On Wed, 21 Apr 1999, Bryan Scattergood wrote:

> 
> On Wed, 21 Apr 1999, Denis A Nicole wrote:
> > > On Tue, 20 Apr 1999, Oyvind Teig wrote:
> > > WHY CAN'T I INPUT IN OCCAM?
> > > It MUST be better to model check and code in the same language, eh?
> > 
> > That's not uncontroversial.  I think so, but others would have you design,
> > prove and (maybe) check in an unexecutable specification language and
> > then refine (with automated checking of the refinement) into an
> > implementation language.
> 
> Okay, I'll bite. We don't have a version of FDR which accepts occam as
> input because of the size of the state-space. On current PCs we
> regularly check systems with around 10^8 states.

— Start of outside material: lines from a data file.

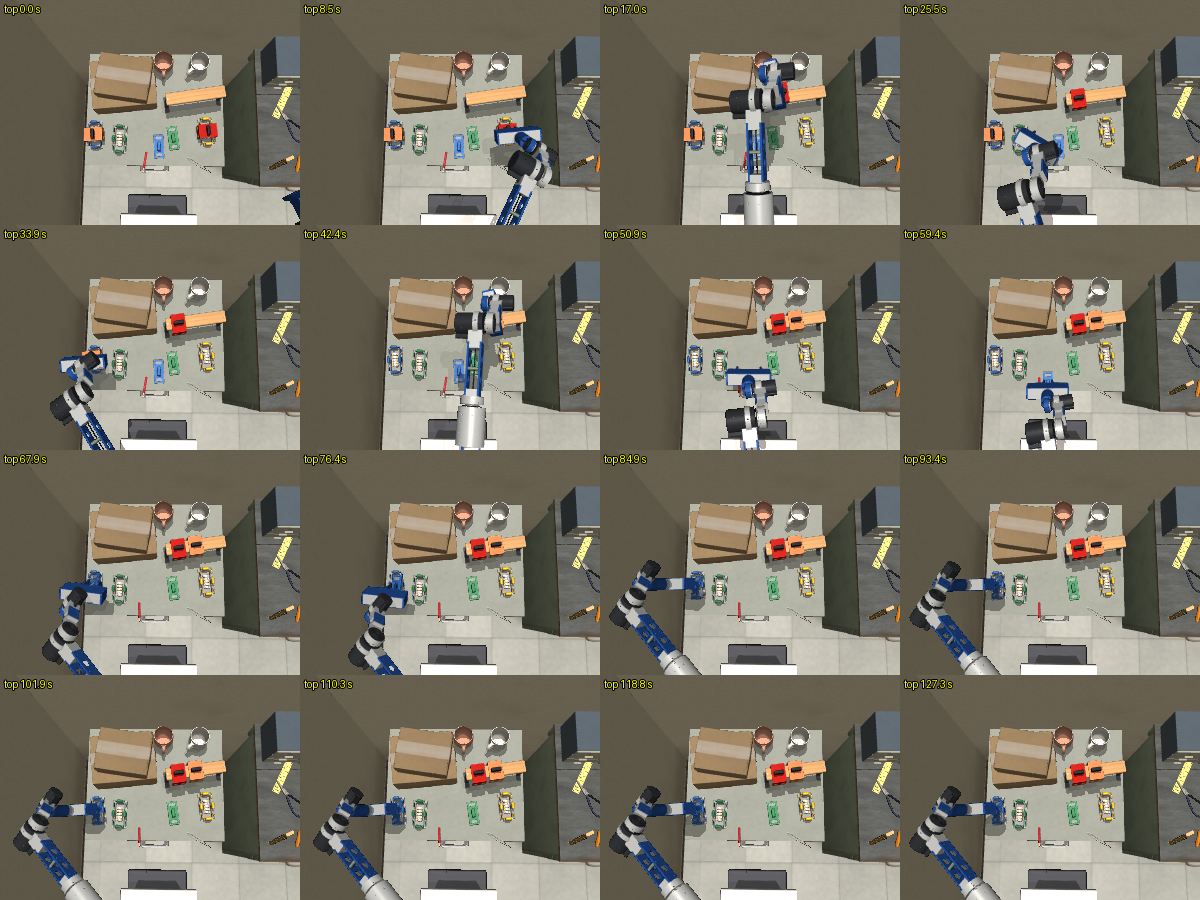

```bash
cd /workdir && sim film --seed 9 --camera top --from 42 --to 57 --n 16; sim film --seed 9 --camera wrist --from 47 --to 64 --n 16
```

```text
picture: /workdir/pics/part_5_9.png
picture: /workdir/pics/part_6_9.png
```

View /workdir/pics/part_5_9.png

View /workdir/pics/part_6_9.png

Throwing time, disk
> and memory at the problem might get you another order of magnitude.
> That still isn't enough to explicitly check a system with one INT32,
> let alone a real-world system.

I agree, you don't model-check a whole program.  

> You can simply ignore the state, and the paper I presented at Como in
> 1994 discussed doing just that. Unfortunately that throws away so much
> that we never went beyond a prototype implementation.

It seems to me that the program validation tool we are reaching for
integrates several technologies: 

	1. User input, to indicate which state can be discarded in
	"program slicing" 

	2. User input of "intended" assertions about the program.  At its
	crudest, say, loop invariants, but expressed as programming
	language constructs.

	3. Automatic proof of "regular" and unbounded parts of the
	behaviour, based on 1 and 2.

	4. Model checking of irregular parts.

> I'll agree that ideally you would be able to check your final
> implementation, but that is rarely possible with the current state of
> the art. In the meantime, the best we can do is to check some
> abstraction of the system. The aim of specification languages is to
> make it easier to produce suitable abstractions, whether during the
> design phase or after implementation.

The specification languages do at least three things:

	1. Provide a more regular semantics than most programming
	languages, so reducing the technical complexity of proofs.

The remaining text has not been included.